Music for the Concert Stage and for Media

Rick's concert music includes "Music For A Sacred Space", featured on his 2024 CD release River of January. His film credits include the award-winning documentary “What She Said: The Art of Pauline Kael” and HBO’s “The Vagina Monologues”.

All music by Rick Baitz; all rights reserved.

Biography

Rick Baitz was born in Los Angeles, California, and raised there and in Rio de Janeiro, Brazil, and Durban, South Africa. He composes for a wide range of platforms, from concert music to media scoring, theatre, and dance. Among Rick’s concert works are the electro-acoustic River of January, commissioned by The Juilliard School in New York, winner of the Delius Composition Contest and deemed “a glowing jewel of a new score” by the New York Times (and featured both in the 1993 and 2023 ISCM World New Music Days Festivals). Rick’s well-regarded album of electro-acoustic chamber pieces, Into Light, released on the Innova label in 2018, includes his string quartet Chthonic Dances, his percussion quartet with live electronics, Hall of Mirrors, and the eponymous trio, Into Light. Most recently, his quintet (also with electronics) Music For A Sacred Space, was premiered at Juilliard’s “Future Stages” concert series, and has just been released on Neuma Records, along with River of January.

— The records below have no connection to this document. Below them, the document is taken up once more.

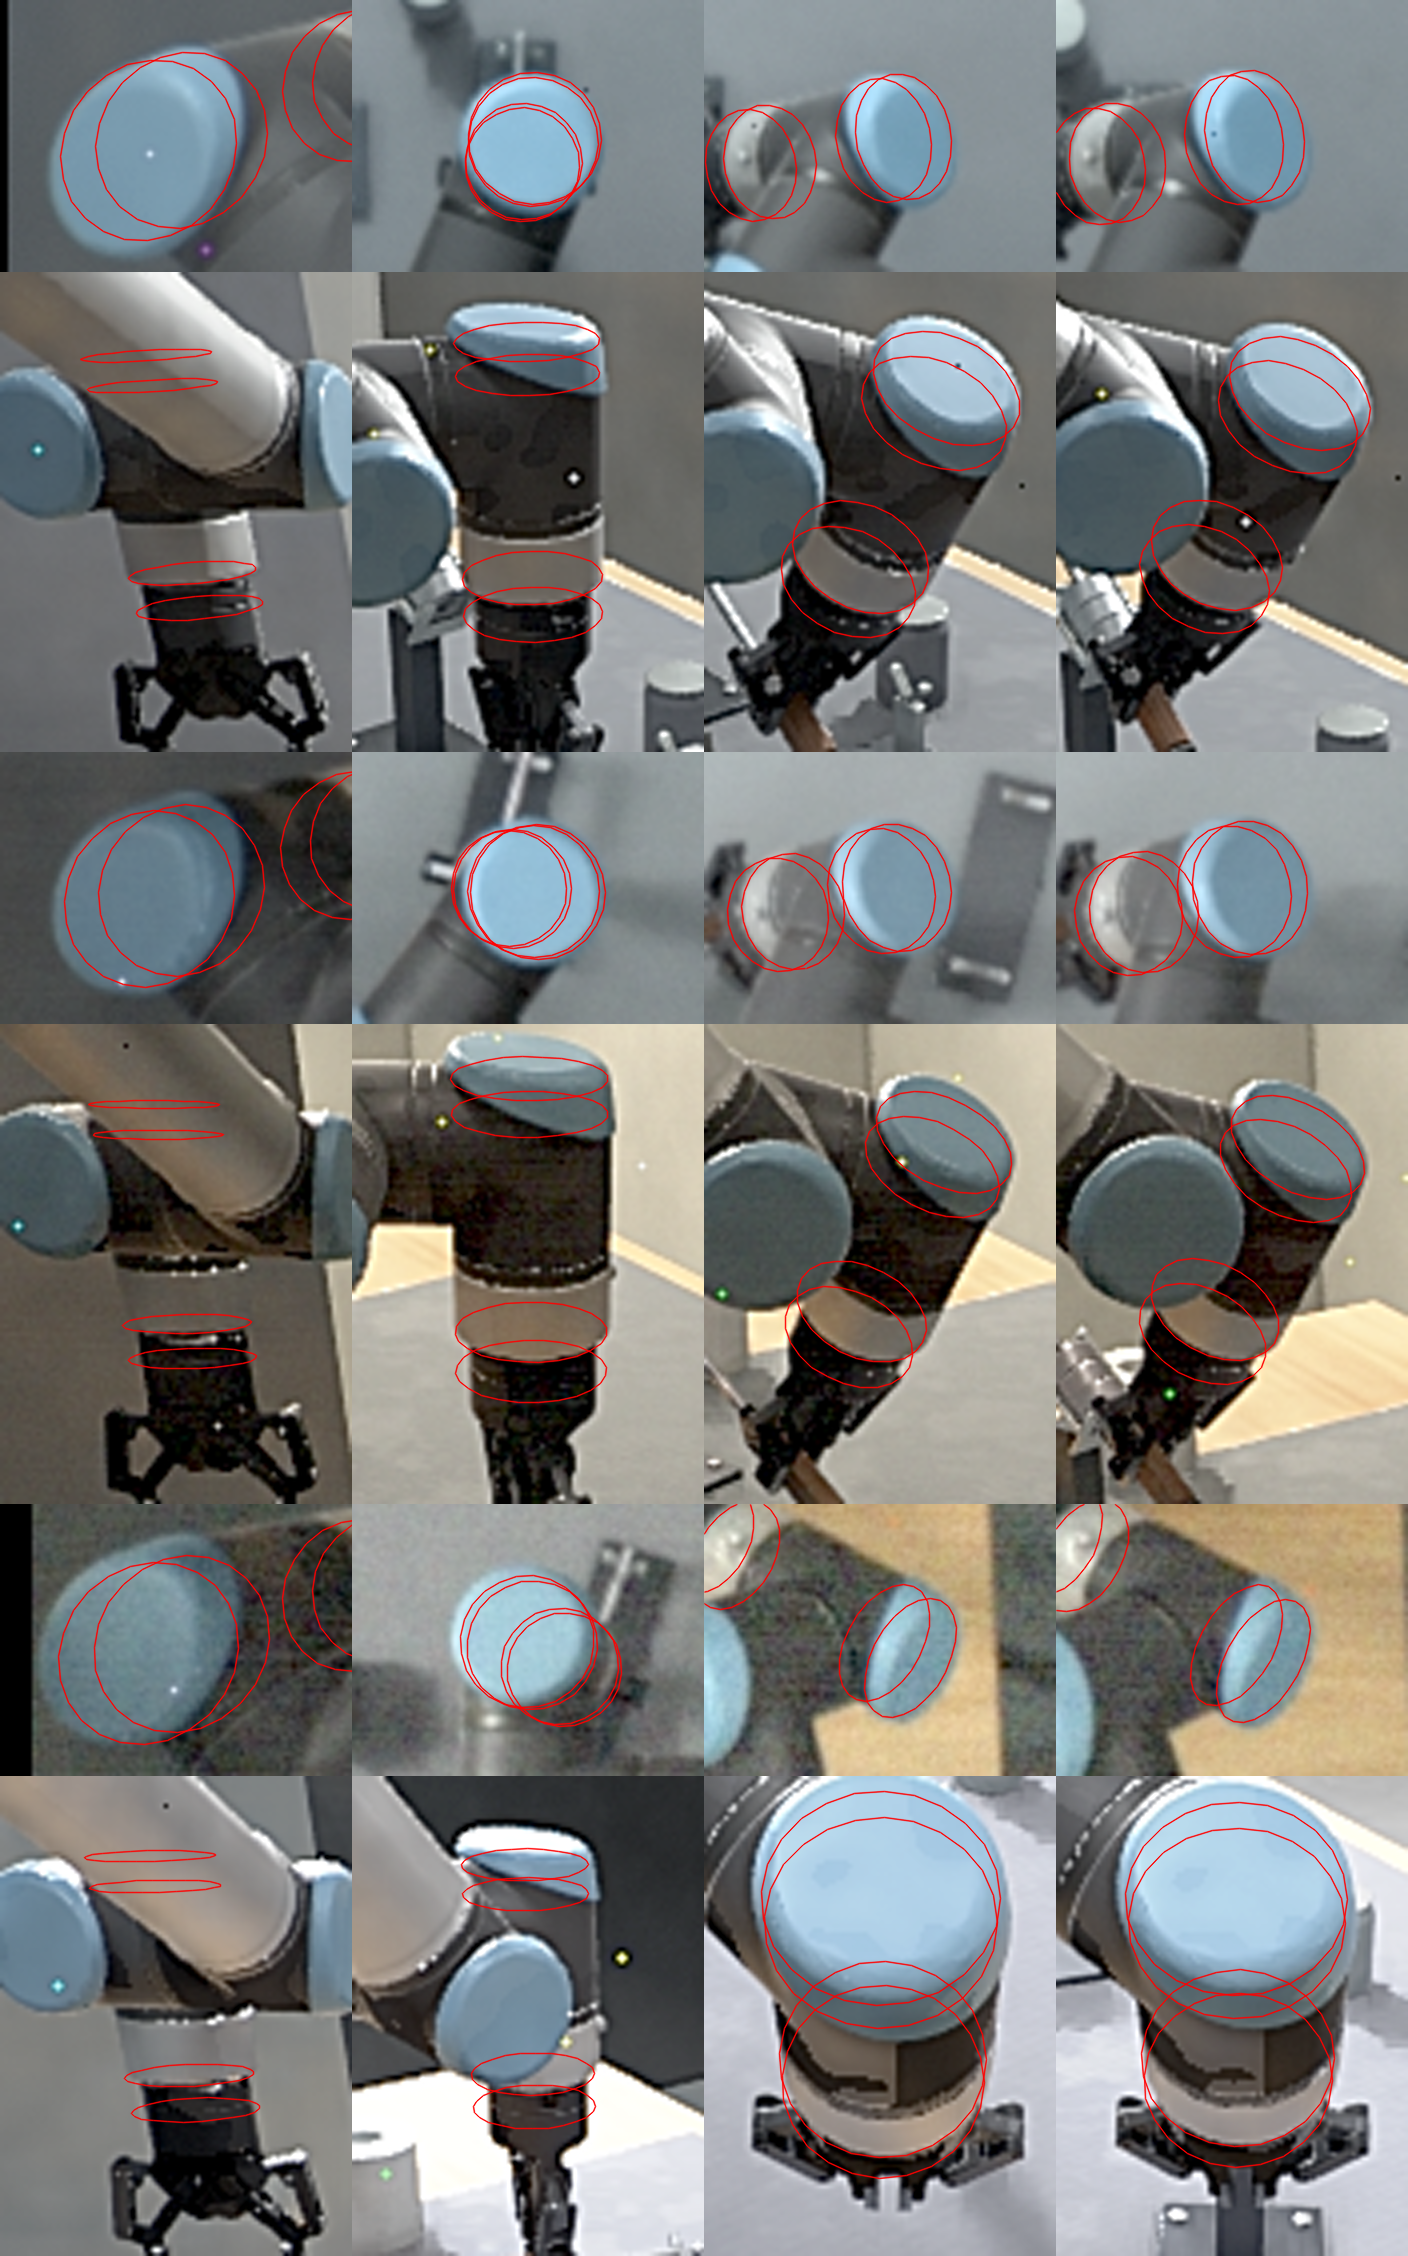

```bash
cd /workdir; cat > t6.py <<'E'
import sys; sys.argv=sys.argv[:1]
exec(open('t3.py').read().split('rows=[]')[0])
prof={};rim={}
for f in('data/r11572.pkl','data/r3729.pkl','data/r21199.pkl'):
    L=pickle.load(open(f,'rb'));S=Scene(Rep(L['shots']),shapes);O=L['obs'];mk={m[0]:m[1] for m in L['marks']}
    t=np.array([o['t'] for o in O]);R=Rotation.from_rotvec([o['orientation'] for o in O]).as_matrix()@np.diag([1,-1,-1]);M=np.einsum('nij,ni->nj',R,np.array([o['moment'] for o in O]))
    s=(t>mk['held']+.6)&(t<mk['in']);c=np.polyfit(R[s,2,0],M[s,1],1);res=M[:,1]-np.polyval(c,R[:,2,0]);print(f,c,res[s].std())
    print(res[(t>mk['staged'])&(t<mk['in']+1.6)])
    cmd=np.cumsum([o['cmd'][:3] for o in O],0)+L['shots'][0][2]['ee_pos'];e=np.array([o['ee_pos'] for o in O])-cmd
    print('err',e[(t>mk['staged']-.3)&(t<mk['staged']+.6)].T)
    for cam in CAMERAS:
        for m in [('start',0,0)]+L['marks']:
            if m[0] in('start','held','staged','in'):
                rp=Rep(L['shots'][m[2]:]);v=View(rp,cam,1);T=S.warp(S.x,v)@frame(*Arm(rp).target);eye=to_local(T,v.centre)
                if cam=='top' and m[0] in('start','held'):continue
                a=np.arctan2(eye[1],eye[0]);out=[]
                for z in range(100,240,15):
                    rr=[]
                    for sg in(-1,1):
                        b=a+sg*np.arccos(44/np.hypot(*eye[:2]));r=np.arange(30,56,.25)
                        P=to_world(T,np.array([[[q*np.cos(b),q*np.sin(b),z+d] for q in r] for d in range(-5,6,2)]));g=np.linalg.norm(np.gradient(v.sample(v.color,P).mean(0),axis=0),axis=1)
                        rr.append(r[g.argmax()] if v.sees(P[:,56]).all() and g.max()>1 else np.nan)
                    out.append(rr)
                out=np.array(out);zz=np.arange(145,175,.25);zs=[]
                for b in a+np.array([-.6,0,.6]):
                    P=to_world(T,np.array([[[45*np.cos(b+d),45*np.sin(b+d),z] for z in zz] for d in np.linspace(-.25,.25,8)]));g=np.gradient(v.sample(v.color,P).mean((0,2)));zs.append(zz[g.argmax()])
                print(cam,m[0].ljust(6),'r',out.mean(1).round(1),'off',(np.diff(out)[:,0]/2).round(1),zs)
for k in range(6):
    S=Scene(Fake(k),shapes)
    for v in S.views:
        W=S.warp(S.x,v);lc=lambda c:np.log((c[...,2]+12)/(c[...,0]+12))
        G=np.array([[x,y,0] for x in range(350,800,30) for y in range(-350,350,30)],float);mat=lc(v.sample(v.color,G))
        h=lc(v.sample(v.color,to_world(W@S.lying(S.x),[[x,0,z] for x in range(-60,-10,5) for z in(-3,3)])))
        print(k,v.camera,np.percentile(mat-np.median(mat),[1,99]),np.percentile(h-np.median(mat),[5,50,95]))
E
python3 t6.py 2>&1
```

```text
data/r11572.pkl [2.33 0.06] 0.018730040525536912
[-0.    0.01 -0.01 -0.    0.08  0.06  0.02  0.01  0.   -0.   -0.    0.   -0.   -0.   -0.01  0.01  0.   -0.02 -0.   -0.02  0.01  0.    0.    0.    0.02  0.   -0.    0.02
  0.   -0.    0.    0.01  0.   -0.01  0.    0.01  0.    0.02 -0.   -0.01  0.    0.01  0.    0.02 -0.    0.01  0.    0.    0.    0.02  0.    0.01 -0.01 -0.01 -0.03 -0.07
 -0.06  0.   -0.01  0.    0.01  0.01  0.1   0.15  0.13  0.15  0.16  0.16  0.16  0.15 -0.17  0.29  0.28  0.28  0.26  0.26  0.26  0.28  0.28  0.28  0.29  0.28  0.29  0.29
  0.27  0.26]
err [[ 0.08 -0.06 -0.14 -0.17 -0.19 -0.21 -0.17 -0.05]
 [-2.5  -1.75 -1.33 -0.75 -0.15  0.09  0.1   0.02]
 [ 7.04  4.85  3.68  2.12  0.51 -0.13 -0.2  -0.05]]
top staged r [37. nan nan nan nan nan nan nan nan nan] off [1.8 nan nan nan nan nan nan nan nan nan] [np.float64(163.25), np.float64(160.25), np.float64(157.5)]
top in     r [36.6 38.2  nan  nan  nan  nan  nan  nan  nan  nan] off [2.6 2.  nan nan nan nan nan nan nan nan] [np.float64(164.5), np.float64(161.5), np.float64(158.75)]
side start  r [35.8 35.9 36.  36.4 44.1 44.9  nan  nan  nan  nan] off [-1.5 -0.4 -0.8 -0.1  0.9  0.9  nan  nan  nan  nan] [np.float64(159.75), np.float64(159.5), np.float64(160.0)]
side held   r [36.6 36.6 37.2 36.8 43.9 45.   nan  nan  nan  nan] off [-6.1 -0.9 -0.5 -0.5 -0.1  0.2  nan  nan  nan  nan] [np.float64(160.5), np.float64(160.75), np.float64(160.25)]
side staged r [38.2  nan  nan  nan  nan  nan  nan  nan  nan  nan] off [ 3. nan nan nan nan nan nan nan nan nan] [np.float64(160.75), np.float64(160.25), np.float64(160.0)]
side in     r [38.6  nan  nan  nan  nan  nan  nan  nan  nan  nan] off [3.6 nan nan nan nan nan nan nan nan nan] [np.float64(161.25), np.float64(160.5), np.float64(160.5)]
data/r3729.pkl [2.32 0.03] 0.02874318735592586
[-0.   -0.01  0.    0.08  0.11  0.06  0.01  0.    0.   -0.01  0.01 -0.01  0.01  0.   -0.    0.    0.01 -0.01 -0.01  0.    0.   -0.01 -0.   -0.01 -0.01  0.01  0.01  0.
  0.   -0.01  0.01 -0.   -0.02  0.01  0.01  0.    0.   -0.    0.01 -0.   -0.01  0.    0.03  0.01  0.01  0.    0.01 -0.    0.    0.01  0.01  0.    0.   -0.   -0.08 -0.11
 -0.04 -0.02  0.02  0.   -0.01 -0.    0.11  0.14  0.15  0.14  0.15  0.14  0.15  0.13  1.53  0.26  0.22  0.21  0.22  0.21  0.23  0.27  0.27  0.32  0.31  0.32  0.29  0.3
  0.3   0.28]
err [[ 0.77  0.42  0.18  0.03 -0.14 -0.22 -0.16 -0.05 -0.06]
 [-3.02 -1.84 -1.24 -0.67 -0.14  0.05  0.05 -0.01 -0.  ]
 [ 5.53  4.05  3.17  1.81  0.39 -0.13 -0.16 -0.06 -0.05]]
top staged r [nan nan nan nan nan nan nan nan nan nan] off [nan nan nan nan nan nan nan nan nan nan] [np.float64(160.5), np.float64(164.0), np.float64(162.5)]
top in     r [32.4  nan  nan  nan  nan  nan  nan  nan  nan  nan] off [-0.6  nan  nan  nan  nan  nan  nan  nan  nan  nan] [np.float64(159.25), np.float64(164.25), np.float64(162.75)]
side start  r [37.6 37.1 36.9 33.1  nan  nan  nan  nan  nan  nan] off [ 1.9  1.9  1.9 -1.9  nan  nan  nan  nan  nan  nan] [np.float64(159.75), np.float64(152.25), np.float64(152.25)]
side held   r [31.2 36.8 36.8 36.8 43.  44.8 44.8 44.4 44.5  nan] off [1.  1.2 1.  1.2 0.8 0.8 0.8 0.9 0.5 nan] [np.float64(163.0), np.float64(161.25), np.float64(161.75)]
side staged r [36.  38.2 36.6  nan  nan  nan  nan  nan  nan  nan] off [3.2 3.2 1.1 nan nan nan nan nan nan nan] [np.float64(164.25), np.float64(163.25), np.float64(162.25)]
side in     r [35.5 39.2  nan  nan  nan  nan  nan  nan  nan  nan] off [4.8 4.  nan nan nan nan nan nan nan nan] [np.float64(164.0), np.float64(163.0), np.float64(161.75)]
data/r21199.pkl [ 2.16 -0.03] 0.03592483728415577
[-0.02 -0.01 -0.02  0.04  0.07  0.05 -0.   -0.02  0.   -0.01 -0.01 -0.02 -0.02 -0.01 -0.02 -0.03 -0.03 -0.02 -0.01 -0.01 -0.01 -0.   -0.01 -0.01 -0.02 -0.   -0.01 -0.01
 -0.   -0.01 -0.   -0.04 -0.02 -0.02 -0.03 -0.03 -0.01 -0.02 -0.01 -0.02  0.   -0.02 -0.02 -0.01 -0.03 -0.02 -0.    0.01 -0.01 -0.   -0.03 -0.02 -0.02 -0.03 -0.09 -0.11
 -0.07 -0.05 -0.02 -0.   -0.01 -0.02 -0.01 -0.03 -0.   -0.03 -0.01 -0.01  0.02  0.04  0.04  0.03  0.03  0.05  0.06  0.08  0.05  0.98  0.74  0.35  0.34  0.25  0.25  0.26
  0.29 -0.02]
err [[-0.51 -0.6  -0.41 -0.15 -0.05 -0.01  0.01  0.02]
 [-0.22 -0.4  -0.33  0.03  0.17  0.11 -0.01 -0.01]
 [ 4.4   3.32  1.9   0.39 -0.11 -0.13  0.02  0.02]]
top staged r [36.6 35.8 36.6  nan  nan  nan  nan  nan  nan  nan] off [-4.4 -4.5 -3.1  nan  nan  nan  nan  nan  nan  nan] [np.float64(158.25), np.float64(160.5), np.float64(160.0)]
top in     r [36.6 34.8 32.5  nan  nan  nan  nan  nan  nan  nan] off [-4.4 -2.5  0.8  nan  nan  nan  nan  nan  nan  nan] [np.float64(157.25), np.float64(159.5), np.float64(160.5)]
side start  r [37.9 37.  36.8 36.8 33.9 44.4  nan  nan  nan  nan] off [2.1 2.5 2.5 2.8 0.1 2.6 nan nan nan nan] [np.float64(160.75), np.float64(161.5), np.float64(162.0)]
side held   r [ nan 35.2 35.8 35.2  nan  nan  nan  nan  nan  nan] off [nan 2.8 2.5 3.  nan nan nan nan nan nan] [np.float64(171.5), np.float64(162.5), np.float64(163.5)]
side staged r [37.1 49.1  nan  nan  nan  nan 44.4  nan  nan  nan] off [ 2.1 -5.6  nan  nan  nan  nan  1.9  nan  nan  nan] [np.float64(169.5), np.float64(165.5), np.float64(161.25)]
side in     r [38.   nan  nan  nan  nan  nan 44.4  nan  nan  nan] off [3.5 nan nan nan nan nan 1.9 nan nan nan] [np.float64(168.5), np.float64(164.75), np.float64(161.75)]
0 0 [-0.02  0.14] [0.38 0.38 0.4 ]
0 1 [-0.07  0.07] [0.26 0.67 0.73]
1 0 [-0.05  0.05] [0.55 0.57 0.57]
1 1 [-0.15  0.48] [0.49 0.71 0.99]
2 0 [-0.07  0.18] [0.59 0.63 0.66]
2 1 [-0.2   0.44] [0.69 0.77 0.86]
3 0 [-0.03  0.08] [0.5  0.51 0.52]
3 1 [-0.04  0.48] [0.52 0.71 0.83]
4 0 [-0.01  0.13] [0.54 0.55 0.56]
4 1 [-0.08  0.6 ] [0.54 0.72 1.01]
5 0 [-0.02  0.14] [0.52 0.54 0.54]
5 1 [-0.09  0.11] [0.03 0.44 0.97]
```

Among Rick’s media credits are the award-winning documentary What She Said: The Art of Pauline Kael (2018), HBO’s The Vagina Monologues (featuring Jefferson Starship vocalist Cathy Richardson), plus scores for several immersive museum installations, including 24 Hours That Changed History for the FDR Presidential Library and Museum, and three soundtracks for the recently-unveiled Mississippi Civil Rights Museum, with voice-overs by Oprah Winfrey. Other media credits include the Sundance-honored The Education of Shelby Knox, National Geographic’s acclaimed specials The New Chimpanzees, Heart of Africa and Stolen Treasures; plus Geoffrey Nauffts’ ground-breaking film Baby Steps, starring Kathy Bates. Most recently, Rick scored I’ll Be Seein’ Ya, a play for the digital stage, written by Jon Robin Baitz, commissioned by the LA’s Center Theatre Group, and filmed for on-line viewing in 2022.

In 2018 Rick was honored with BMI’s “Classic Contribution Award” in recognition of his years as Founding Director of their workshop “Composing For The Screen: A Film Scoring Mentorship Program.” He has been a Tanglewood Fellow (where he studied with George Perle); and held multiple fellowships to MacDowell, Yaddo, The Millay Colony, Virginia Center for the Creative Arts, and the Edward Albee Foundation. He holds a Bachelors and Masters of Music from Manhattan School of Music (where he studied with Elias Tanenbaum, Charles Wuorinen and Ursula Mamlock) and a DMA from Columbia University (where he studied with Jack Beeson and Mario Davidovsky). He also was accepted as a Fellow to BMI’s Earle Hagan Film Scoring Workshop; years later he was asked by BMI to teach “Composing for the Screeen”, which he helmed from 2008 to 2020. Currently on the faculties of The Juilliard School and Vermont College of Fine Arts, where he is former Chair of Composition, in his younger years Rick worked as a deckhand on a dredger in Durban Harbour, South Africa, and as a cab driver in New York Cty. Rick composes and teaches out of his studio in Manhattan.